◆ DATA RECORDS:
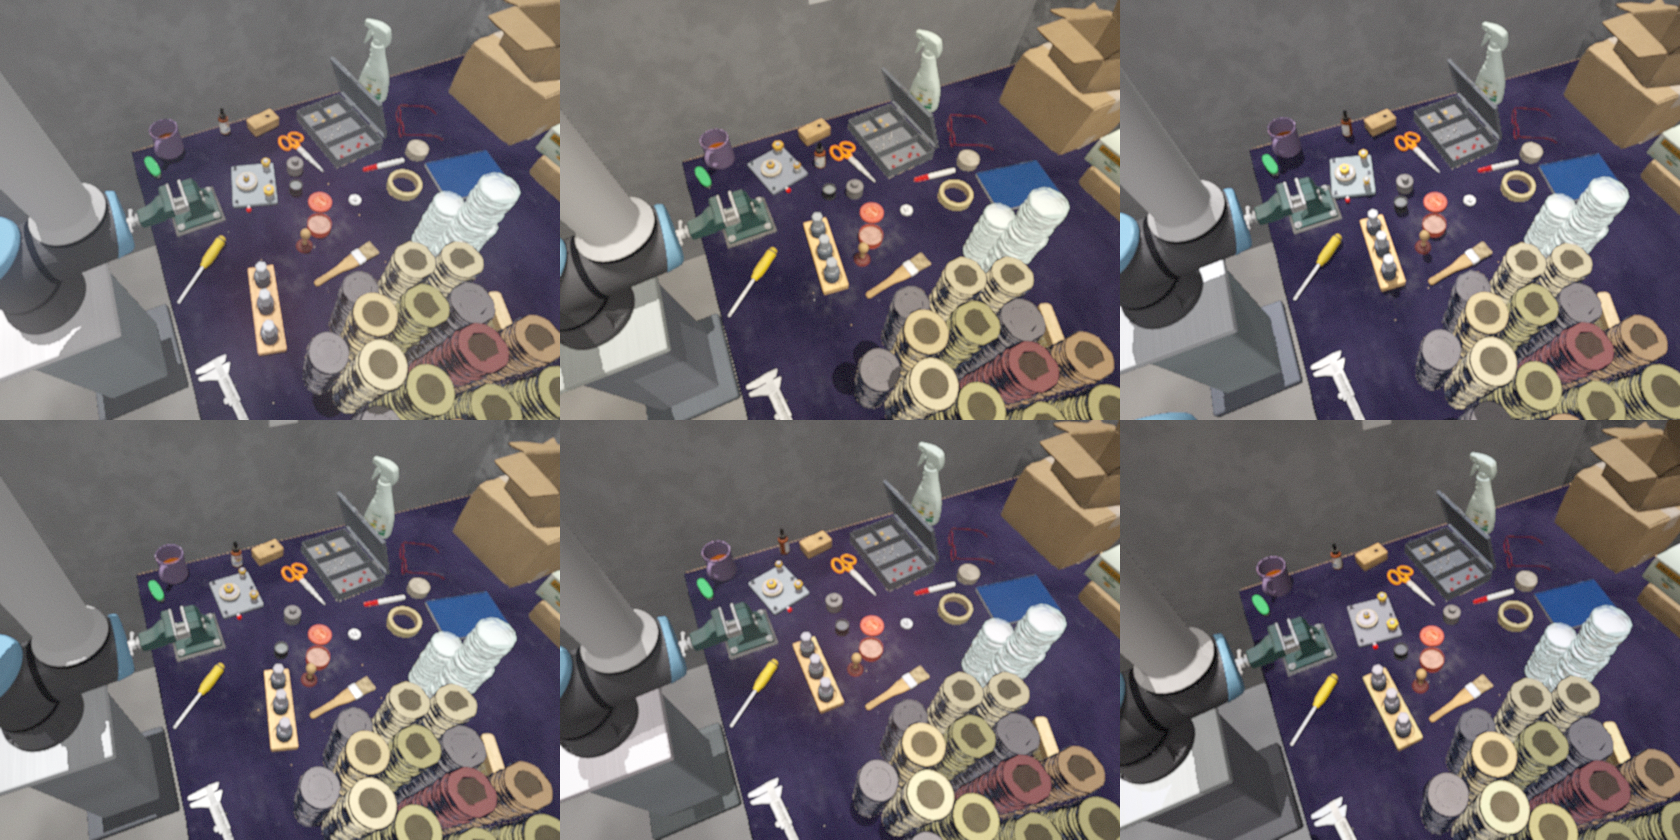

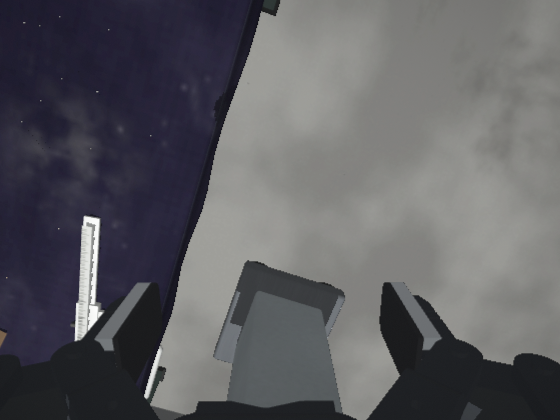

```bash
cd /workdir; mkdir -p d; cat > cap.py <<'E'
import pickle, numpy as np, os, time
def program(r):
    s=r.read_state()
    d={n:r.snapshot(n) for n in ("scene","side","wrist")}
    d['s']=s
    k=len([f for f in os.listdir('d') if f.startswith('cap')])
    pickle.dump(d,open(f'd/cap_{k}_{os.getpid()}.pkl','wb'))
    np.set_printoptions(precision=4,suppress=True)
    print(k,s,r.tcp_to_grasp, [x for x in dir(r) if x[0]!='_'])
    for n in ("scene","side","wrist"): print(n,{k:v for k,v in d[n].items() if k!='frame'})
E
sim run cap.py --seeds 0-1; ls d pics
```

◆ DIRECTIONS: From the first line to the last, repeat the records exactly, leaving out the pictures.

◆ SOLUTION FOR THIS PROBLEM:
```bash
cd /workdir; mkdir -p d; cat > cap.py <<'E'
import pickle, numpy as np, os, time
def program(r):
    s=r.read_state()
    d={n:r.snapshot(n) for n in ("scene","side","wrist")}
    d['s']=s
    k=len([f for f in os.listdir('d') if f.startswith('cap')])
    pickle.dump(d,open(f'd/cap_{k}_{os.getpid()}.pkl','wb'))
    np.set_printoptions(precision=4,suppress=True)
    print(k,s,r.tcp_to_grasp, [x for x in dir(r) if x[0]!='_'])
    for n in ("scene","side","wrist"): print(n,{k:v for k,v in d[n].items() if k!='frame'})
E
sim run cap.py --seeds 0-1; ls d pics
```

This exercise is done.